Living Purpose

Living His Passion - Robert Lopez

Robert Lopez in front of In front of St. Peter’s Basilica in Vatican City (Rome).

Robert Lopez in front of In front of St. Peter’s Basilica in Vatican City (Rome).

Robert Lopez’s dream to become a travel agent first took flight when he was just twelve. While walking to school in Los Angeles, Robert’s path took him around a corner and past the travel agency, Ships N’ Trips. Enthralled with the possibility of traveling to all the places advertised in the agency’s window, Robert eventually met an agent who showed him how to use a computer and told him all about life as a travel agent. Although he also considered a career as a chef, it seemed Robert’s destiny was already laid out for him when he decided to attend travel school and eventually accepted a job in reservations at United Airlines. Even as Robert began what would become a lengthy and successful career in the travel industry, he dreamed of opening his own business.

Robert says it was his father who ultimately inspired him to work for himself, rather than for someone else. The right opportunity finally presented itself twenty years after Robert started his first job at United Airlines. Although Robert was hesitant at first, he decided to take the plunge in memory of his father who always encouraged him to persevere through his challenges.

Today, Robert proudly owns Freedom Travel agency—a place where he connects travelers with unforgettable experiences. A typical day begins at around 6:00 a.m. when Robert checks the weather forecast and news around the country to see if there are any delays ahead for his clients. Then he responds to emails, answers questions through his social media accounts, plans vacations and business trips, and handles all the other aspects of running a busy office such as balancing books, creating email blasts, and networking with potential clients. Before calling it a day, he once again checks news and weather. Robert, who has traveled to nearly twenty-five countries that include Amsterdam, Jamaica, El Salvador, The Netherlands, Belgium, Germany, and Hong Kong, relies on his own experiences to counsel his clients on the best places to visit and stay.

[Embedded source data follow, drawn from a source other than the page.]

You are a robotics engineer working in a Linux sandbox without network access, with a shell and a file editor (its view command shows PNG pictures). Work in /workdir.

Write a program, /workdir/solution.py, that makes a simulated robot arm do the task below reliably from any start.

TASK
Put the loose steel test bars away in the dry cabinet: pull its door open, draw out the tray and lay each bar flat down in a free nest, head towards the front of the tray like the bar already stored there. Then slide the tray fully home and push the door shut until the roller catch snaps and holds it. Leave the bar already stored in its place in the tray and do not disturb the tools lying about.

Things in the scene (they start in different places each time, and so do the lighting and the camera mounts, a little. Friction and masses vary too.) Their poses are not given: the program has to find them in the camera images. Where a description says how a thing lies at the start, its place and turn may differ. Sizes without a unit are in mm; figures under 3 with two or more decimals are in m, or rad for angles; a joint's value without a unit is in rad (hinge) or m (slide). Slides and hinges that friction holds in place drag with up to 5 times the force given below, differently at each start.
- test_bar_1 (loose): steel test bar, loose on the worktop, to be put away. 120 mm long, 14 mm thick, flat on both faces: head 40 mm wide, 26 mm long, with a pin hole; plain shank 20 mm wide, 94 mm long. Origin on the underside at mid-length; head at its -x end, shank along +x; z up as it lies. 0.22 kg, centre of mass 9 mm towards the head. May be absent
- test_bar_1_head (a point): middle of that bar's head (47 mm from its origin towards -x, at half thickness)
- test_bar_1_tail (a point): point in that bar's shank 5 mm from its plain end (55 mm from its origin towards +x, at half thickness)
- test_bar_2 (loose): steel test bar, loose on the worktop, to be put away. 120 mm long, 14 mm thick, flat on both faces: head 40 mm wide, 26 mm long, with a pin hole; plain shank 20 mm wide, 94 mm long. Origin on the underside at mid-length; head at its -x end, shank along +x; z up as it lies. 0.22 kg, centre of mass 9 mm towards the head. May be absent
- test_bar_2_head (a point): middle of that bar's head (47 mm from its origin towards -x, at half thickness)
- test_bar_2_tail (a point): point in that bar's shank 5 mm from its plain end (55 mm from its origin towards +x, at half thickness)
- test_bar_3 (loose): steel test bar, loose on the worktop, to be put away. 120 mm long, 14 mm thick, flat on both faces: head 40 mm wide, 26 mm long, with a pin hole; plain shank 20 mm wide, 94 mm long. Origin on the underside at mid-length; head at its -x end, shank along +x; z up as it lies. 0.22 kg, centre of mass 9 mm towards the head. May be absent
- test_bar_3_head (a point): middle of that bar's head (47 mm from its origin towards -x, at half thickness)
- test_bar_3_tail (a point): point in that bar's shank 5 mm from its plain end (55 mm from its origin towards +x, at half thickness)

When Robert took the leap of faith to start his own business, he received one piece of advice he never forgot: to always be himself. It’s a goal he pledges to achieve daily. Since becoming an entrepreneur, Robert has worked hard to build his clientele, gained insight into all he is capable of accomplishing, brought balance into his life, and discovered his own sense of spirituality.

Robert advises anyone wanting to pursue their passion in life to make it a reality. “If it’s something you love to do and makes you happy inside—like it almost completes you—then don’t ever let the fire burn out. It may not happen early in life, but be sure to keep stoking the fire and seeking fulfillment.” Robert adds that owning a successful business is not just for him, but created and built upon every day in celebration of his father who taught him that all things are possible through hard work and a belief in himself.

All these years after he first walked past a travel agency in Los Angeles as a curious twelve-year-old boy, Robert is living proof that finding our passion in life is not as hard as we think. Sometimes it is just right around the corner. We just have to be intuitive enough to recognize it.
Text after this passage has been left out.